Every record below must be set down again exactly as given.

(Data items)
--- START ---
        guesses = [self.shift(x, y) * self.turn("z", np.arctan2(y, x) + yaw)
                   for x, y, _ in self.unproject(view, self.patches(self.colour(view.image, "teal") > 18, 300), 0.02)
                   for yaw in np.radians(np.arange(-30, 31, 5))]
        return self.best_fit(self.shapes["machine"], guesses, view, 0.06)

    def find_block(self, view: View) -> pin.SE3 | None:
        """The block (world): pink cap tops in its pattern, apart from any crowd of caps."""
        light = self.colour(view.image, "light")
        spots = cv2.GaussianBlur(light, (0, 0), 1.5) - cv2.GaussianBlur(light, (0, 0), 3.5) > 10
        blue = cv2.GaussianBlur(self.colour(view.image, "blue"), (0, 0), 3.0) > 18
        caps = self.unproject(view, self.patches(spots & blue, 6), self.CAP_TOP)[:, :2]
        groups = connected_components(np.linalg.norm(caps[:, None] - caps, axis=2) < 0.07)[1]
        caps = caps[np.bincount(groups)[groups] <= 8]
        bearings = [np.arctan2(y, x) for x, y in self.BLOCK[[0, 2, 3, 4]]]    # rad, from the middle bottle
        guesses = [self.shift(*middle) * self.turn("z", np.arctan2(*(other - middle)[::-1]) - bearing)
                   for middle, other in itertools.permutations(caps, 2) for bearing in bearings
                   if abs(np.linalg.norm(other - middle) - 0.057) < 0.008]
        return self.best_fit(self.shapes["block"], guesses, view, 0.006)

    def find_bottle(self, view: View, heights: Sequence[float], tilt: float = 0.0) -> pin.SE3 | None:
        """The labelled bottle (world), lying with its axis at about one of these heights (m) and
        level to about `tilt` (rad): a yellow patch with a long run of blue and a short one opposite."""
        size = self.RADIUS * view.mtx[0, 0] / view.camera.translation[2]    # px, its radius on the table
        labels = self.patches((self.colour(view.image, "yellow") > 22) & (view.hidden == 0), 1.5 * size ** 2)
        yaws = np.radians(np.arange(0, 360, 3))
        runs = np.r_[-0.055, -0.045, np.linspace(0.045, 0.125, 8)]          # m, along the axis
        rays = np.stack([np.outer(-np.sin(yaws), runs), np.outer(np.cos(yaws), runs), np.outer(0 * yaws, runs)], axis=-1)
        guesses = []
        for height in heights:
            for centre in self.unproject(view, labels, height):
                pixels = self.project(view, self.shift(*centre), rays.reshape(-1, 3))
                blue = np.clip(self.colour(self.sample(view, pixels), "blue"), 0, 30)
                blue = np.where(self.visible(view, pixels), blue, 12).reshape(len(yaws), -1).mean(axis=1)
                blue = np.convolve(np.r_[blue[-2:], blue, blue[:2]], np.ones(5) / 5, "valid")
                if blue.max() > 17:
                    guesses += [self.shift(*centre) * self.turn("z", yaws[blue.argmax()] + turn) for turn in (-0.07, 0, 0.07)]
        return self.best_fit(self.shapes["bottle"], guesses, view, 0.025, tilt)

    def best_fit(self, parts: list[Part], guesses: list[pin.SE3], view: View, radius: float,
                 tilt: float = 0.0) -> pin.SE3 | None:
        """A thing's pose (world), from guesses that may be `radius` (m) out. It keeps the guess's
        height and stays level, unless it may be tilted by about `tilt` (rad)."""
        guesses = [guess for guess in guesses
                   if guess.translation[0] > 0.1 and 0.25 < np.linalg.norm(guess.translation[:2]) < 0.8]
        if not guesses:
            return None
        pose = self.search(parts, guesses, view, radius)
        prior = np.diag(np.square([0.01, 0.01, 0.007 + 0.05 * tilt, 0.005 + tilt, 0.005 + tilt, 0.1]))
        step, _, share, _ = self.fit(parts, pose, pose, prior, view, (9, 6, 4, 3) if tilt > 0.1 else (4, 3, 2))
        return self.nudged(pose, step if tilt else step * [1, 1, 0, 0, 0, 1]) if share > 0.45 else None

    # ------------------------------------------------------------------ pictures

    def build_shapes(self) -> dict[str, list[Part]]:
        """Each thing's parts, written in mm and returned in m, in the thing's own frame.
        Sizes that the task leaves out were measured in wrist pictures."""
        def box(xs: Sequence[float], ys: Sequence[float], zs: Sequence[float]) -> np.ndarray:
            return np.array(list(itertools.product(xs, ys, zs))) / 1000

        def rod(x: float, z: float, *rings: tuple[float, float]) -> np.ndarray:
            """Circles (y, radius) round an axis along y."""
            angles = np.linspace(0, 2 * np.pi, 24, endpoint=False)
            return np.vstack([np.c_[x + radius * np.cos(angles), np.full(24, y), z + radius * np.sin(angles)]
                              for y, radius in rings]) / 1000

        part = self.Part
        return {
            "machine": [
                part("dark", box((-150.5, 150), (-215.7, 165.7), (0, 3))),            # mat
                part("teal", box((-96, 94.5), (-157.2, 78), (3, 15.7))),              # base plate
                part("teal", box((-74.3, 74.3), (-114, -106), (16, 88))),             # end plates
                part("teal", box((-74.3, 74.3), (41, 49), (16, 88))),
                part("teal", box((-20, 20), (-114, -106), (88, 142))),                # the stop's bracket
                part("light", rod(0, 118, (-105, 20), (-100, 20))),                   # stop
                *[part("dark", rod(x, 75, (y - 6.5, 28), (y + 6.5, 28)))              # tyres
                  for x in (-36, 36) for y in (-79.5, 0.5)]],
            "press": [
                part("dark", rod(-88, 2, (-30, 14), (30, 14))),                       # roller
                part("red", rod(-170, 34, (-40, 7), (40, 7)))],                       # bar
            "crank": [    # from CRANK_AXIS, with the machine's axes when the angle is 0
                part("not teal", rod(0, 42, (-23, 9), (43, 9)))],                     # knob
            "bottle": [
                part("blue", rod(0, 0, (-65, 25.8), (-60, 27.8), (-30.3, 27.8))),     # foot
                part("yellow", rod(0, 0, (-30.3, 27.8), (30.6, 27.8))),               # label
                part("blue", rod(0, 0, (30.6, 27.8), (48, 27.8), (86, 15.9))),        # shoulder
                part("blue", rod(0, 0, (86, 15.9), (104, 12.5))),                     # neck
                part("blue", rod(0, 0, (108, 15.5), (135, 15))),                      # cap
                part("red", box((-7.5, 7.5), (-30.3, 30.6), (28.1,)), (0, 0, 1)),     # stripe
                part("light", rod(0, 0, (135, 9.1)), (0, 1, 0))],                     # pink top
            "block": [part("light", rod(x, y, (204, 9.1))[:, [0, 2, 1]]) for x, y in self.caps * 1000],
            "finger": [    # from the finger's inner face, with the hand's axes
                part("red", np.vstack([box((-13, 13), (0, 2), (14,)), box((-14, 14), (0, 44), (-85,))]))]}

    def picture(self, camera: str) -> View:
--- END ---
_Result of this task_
        guesses = [self.shift(x, y) * self.turn("z", np.arctan2(y, x) + yaw)
                   for x, y, _ in self.unproject(view, self.patches(self.colour(view.image, "teal") > 18, 300), 0.02)
                   for yaw in np.radians(np.arange(-30, 31, 5))]
        return self.best_fit(self.shapes["machine"], guesses, view, 0.06)

    def find_block(self, view: View) -> pin.SE3 | None:
        """The block (world): pink cap tops in its pattern, apart from any crowd of caps."""
        light = self.colour(view.image, "light")
        spots = cv2.GaussianBlur(light, (0, 0), 1.5) - cv2.GaussianBlur(light, (0, 0), 3.5) > 10
        blue = cv2.GaussianBlur(self.colour(view.image, "blue"), (0, 0), 3.0) > 18
        caps = self.unproject(view, self.patches(spots & blue, 6), self.CAP_TOP)[:, :2]
        groups = connected_components(np.linalg.norm(caps[:, None] - caps, axis=2) < 0.07)[1]
        caps = caps[np.bincount(groups)[groups] <= 8]
        bearings = [np.arctan2(y, x) for x, y in self.BLOCK[[0, 2, 3, 4]]]    # rad, from the middle bottle
        guesses = [self.shift(*middle) * self.turn("z", np.arctan2(*(other - middle)[::-1]) - bearing)
                   for middle, other in itertools.permutations(caps, 2) for bearing in bearings
                   if abs(np.linalg.norm(other - middle) - 0.057) < 0.008]
        return self.best_fit(self.shapes["block"], guesses, view, 0.006)

    def find_bottle(self, view: View, heights: Sequence[float], tilt: float = 0.0) -> pin.SE3 | None:
        """The labelled bottle (world), lying with its axis at about one of these heights (m) and
        level to about `tilt` (rad): a yellow patch with a long run of blue and a short one opposite."""
        size = self.RADIUS * view.mtx[0, 0] / view.camera.translation[2]    # px, its radius on the table
        labels = self.patches((self.colour(view.image, "yellow") > 22) & (view.hidden == 0), 1.5 * size ** 2)
        yaws = np.radians(np.arange(0, 360, 3))
        runs = np.r_[-0.055, -0.045, np.linspace(0.045, 0.125, 8)]          # m, along the axis
        rays = np.stack([np.outer(-np.sin(yaws), runs), np.outer(np.cos(yaws), runs), np.outer(0 * yaws, runs)], axis=-1)
        guesses = []
        for height in heights:
            for centre in self.unproject(view, labels, height):
                pixels = self.project(view, self.shift(*centre), rays.reshape(-1, 3))
                blue = np.clip(self.colour(self.sample(view, pixels), "blue"), 0, 30)
                blue = np.where(self.visible(view, pixels), blue, 12).reshape(len(yaws), -1).mean(axis=1)
                blue = np.convolve(np.r_[blue[-2:], blue, blue[:2]], np.ones(5) / 5, "valid")
                if blue.max() > 17:
                    guesses += [self.shift(*centre) * self.turn("z", yaws[blue.argmax()] + turn) for turn in (-0.07, 0, 0.07)]
        return self.best_fit(self.shapes["bottle"], guesses, view, 0.025, tilt)

    def best_fit(self, parts: list[Part], guesses: list[pin.SE3], view: View, radius: float,
                 tilt: float = 0.0) -> pin.SE3 | None:
        """A thing's pose (world), from guesses that may be `radius` (m) out. It keeps the guess's
        height and stays level, unless it may be tilted by about `tilt` (rad)."""
        guesses = [guess for guess in guesses
                   if guess.translation[0] > 0.1 and 0.25 < np.linalg.norm(guess.translation[:2]) < 0.8]
        if not guesses:
            return None
        pose = self.search(parts, guesses, view, radius)
        prior = np.diag(np.square([0.01, 0.01, 0.007 + 0.05 * tilt, 0.005 + tilt, 0.005 + tilt, 0.1]))
        step, _, share, _ = self.fit(parts, pose, pose, prior, view, (9, 6, 4, 3) if tilt > 0.1 else (4, 3, 2))
        return self.nudged(pose, step if tilt else step * [1, 1, 0, 0, 0, 1]) if share > 0.45 else None

    # ------------------------------------------------------------------ pictures

    def build_shapes(self) -> dict[str, list[Part]]:
        """Each thing's parts, written in mm and returned in m, in the thing's own frame.
        Sizes that the task leaves out were measured in wrist pictures."""
        def box(xs: Sequence[float], ys: Sequence[float], zs: Sequence[float]) -> np.ndarray:
            return np.array(list(itertools.product(xs, ys, zs))) / 1000

        def rod(x: float, z: float, *rings: tuple[float, float]) -> np.ndarray:
            """Circles (y, radius) round an axis along y."""
            angles = np.linspace(0, 2 * np.pi, 24, endpoint=False)
            return np.vstack([np.c_[x + radius * np.cos(angles), np.full(24, y), z + radius * np.sin(angles)]
                              for y, radius in rings]) / 1000

        part = self.Part
        return {
            "machine": [
                part("dark", box((-150.5, 150), (-215.7, 165.7), (0, 3))),            # mat
                part("teal", box((-96, 94.5), (-157.2, 78), (3, 15.7))),              # base plate
                part("teal", box((-74.3, 74.3), (-114, -106), (16, 88))),             # end plates
                part("teal", box((-74.3, 74.3), (41, 49), (16, 88))),
                part("teal", box((-20, 20), (-114, -106), (88, 142))),                # the stop's bracket
                part("light", rod(0, 118, (-105, 20), (-100, 20))),                   # stop
                *[part("dark", rod(x, 75, (y - 6.5, 28), (y + 6.5, 28)))              # tyres
                  for x in (-36, 36) for y in (-79.5, 0.5)]],
            "press": [
                part("dark", rod(-88, 2, (-30, 14), (30, 14))),                       # roller
                part("red", rod(-170, 34, (-40, 7), (40, 7)))],                       # bar
            "crank": [    # from CRANK_AXIS, with the machine's axes when the angle is 0
                part("not teal", rod(0, 42, (-23, 9), (43, 9)))],                     # knob
            "bottle": [
                part("blue", rod(0, 0, (-65, 25.8), (-60, 27.8), (-30.3, 27.8))),     # foot
                part("yellow", rod(0, 0, (-30.3, 27.8), (30.6, 27.8))),               # label
                part("blue", rod(0, 0, (30.6, 27.8), (48, 27.8), (86, 15.9))),        # shoulder
                part("blue", rod(0, 0, (86, 15.9), (104, 12.5))),                     # neck
                part("blue", rod(0, 0, (108, 15.5), (135, 15))),                      # cap
                part("red", box((-7.5, 7.5), (-30.3, 30.6), (28.1,)), (0, 0, 1)),     # stripe
                part("light", rod(0, 0, (135, 9.1)), (0, 1, 0))],                     # pink top
            "block": [part("light", rod(x, y, (204, 9.1))[:, [0, 2, 1]]) for x, y in self.caps * 1000],
            "finger": [    # from the finger's inner face, with the hand's axes
                part("red", np.vstack([box((-13, 13), (0, 2), (14,)), box((-14, 14), (0, 44), (-85,))]))]}

    def picture(self, camera: str) -> View:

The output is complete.